她只好循著有光的地方走,躲過了好幾撥巡邏的禁衛,便看前方樓宇巍峨,明亮的窗戶上,映出幾道深深淺淺的側影。
她無心窺看,正想離開,卻見垂花門外突然走進來一個人。
她怕被發現,急忙閃身躲到了假山背后。
月光如瀑,映在那個人潔白的長袍上,長袍輕盈,隨著他的每一個步子翩翩而起。他整個人超然得好像天上的神仙似的。
她目不轉睛地盯著他,可是夜色朦朧,怎么也看不清他的五官。
只見那人走進了那間有人影的房間,房間里燈火通明,從影子來看,那人動作優雅而溫柔地向屋里的某個人行了個禮。
這時,綃綃倒不著急走了,因為來人身姿頎長,儀態優雅,風度翩翩,可謂背影殺,她很想知道這人正臉長什么樣。
她便輕手輕腳地挪到了窗外,在窗紙上捅了一個洞,眨巴眨巴眼睛從破洞里看去,那白衣的男子依然是背對著她的。
倒是在白衣男子面前,還有一個身穿黃袍的少年,清秀俊俏,氣質不凡。
綃綃看他神態天真,眉宇間凈是期盼,說話的語氣也輕快得很,他問白衣男子道:“我下午才和你說了,你這么快就想到辦法了?”

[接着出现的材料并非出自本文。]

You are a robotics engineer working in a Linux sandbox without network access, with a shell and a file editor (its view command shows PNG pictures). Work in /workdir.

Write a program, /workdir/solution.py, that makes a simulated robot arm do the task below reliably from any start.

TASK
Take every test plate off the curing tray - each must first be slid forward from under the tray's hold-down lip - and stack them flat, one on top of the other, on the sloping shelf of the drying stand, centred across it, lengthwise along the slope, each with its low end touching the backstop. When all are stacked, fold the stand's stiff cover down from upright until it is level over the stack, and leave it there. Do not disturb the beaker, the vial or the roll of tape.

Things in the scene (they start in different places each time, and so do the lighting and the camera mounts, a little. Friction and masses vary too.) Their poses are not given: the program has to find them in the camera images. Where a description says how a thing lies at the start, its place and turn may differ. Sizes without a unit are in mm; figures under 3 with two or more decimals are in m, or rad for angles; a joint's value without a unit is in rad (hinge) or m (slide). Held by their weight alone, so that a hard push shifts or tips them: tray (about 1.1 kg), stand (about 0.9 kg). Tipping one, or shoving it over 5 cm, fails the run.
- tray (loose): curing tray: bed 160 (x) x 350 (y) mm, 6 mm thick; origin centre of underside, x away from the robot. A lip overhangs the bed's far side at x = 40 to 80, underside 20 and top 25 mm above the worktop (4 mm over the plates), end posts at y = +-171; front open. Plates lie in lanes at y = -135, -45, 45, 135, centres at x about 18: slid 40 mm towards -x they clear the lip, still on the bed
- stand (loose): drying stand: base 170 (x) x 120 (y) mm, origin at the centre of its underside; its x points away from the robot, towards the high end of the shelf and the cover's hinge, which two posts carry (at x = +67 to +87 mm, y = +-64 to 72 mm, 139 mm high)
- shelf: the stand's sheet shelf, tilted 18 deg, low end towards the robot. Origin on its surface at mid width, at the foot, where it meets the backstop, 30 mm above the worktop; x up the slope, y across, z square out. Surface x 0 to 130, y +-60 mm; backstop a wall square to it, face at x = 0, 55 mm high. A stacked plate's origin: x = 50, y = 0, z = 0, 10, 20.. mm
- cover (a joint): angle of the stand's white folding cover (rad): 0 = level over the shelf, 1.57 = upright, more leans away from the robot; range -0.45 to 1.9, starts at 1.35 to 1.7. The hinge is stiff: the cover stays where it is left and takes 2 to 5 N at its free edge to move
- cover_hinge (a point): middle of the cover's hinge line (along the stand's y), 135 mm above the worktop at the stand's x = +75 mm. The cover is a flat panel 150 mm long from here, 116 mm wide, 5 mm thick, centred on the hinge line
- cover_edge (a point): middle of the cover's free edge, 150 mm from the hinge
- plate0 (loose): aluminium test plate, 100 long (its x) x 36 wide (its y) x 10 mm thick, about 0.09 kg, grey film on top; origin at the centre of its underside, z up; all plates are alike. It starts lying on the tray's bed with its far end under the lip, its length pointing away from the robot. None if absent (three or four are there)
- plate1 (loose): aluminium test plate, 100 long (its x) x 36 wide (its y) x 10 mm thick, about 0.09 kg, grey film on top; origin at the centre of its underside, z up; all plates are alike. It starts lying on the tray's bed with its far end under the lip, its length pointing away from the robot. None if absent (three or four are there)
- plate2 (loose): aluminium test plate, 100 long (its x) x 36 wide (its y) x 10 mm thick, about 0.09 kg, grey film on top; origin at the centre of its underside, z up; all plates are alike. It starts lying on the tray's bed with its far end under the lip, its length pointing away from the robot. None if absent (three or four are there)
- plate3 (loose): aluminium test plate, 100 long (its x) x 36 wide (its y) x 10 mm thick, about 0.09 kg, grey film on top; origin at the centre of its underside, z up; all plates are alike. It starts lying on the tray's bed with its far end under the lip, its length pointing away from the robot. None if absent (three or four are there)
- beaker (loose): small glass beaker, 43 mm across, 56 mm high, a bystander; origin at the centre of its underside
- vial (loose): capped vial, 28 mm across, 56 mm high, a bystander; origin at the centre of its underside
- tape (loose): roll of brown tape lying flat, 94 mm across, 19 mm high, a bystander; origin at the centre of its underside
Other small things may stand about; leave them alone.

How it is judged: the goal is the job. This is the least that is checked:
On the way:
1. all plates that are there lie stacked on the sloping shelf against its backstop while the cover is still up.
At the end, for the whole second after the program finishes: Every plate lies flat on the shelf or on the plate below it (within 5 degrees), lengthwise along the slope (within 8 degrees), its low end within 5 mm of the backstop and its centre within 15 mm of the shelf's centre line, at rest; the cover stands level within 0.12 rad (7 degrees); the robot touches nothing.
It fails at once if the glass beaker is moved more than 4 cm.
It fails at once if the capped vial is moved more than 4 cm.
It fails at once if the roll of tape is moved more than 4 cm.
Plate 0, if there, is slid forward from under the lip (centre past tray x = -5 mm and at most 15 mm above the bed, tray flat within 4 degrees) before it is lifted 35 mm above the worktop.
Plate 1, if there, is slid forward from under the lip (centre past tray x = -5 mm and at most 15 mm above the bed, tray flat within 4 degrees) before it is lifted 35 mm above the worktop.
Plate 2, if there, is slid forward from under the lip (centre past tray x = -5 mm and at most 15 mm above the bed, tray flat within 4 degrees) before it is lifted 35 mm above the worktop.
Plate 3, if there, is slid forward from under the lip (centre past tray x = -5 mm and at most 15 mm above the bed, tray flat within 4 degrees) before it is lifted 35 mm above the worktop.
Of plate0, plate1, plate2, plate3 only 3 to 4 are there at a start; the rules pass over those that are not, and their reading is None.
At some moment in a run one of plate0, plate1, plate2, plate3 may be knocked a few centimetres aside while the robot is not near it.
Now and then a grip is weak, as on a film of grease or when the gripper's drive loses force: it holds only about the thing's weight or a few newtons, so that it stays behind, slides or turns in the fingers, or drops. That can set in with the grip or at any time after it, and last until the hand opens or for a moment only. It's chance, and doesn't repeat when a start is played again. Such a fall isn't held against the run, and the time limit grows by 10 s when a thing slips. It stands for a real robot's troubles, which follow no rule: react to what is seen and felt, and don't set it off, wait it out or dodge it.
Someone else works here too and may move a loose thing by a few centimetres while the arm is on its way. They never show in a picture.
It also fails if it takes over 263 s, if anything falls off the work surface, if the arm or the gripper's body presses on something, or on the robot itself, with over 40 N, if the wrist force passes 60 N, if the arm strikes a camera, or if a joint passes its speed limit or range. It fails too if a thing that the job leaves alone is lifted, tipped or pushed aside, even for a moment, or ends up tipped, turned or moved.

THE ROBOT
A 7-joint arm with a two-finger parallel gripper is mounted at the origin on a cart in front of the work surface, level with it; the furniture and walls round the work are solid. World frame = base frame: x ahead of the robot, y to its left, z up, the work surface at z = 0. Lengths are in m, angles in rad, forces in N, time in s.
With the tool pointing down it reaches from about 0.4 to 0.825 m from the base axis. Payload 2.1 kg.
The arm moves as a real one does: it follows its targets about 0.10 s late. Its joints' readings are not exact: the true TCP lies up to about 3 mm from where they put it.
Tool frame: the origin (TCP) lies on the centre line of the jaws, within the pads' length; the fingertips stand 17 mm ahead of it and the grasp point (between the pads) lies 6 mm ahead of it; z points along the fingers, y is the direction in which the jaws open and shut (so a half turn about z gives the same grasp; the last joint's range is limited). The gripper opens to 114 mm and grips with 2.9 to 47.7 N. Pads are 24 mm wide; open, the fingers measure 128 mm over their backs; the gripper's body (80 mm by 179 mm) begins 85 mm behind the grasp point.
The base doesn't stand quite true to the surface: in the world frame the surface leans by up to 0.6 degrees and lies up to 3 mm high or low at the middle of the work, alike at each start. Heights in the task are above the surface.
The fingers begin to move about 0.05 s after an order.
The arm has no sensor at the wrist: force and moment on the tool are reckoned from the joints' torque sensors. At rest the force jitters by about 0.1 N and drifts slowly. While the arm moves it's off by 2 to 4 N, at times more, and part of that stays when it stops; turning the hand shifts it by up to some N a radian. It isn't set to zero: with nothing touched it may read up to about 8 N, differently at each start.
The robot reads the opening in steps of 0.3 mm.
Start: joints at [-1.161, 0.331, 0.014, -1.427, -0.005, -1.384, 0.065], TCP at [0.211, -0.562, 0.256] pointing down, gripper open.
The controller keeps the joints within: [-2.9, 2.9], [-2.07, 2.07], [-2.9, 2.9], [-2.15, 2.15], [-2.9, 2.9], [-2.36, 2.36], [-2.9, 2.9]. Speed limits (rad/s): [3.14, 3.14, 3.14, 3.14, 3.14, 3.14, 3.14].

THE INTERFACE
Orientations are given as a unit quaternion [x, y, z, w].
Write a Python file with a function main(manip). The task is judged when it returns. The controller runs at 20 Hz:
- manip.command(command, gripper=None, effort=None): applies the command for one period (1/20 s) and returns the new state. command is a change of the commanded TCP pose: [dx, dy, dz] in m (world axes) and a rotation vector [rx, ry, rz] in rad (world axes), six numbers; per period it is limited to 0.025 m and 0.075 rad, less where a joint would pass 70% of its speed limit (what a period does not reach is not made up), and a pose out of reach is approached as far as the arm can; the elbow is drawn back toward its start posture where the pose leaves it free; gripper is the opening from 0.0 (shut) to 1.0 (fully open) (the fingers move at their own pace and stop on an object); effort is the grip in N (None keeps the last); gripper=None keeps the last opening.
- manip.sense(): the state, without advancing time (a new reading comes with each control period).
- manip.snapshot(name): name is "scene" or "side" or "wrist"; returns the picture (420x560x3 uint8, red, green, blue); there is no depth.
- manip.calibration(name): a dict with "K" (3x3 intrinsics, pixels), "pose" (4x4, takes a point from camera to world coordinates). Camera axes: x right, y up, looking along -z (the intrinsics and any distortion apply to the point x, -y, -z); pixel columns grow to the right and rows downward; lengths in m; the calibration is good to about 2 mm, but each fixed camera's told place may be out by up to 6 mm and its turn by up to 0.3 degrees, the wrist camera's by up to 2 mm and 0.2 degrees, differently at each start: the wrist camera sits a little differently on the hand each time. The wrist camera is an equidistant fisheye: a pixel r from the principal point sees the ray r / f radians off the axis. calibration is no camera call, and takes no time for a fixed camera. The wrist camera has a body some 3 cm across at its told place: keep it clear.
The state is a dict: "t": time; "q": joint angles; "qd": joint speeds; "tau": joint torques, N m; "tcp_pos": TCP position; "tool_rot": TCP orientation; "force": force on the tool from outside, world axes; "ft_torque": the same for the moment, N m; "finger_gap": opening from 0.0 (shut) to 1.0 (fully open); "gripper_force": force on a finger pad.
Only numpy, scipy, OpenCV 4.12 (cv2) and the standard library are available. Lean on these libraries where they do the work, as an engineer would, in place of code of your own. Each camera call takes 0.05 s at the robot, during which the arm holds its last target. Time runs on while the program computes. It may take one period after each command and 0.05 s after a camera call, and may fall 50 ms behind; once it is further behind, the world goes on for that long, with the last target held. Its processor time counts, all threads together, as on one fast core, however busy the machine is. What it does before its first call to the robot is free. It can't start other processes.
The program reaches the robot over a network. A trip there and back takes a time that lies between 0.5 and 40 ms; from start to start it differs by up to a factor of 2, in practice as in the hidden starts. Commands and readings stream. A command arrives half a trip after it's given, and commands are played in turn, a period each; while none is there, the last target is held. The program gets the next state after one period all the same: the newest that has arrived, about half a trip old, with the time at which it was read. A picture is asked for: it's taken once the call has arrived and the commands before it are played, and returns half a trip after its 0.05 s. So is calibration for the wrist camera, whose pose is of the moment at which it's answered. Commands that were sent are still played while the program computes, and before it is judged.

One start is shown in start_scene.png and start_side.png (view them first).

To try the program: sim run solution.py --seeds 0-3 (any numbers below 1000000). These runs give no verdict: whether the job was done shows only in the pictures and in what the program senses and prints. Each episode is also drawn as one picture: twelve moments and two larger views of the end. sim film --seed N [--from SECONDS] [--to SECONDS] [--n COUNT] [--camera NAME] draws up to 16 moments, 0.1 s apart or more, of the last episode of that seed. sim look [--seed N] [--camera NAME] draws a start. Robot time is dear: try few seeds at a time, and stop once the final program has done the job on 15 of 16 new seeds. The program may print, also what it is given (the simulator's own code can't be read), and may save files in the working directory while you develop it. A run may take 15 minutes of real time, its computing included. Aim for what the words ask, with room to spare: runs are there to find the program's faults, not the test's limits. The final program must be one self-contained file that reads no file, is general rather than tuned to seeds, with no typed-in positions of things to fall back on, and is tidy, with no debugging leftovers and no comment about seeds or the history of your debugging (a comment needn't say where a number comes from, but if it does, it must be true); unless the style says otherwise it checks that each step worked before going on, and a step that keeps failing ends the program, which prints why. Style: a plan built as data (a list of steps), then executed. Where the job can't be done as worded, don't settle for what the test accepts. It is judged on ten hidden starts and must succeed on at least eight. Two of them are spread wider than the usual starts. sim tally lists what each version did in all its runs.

白衣男子負手而立,胸有成竹說:“你不是說了,天底下沒有我想不到的法子。”
黃袍少年輕輕地打了白衣男子一拳:“嘿,說你胖,你還喘起來了。我那不過是吹捧你幾句,讓你不好意思令我失望。”
白衣男子從容道:“可是在我看來,那就是實話。”
黃袍少年往流金雕花椅上一坐,拂袖道:“真不明白,以父皇那樣的性子,怎么會容許你在他身邊當差,你這么囂張,他竟然沒有砍你腦袋。”
白衣男子說話總是不疾不徐,一副胸有成竹的樣子,他只說了三個字:“你不會。”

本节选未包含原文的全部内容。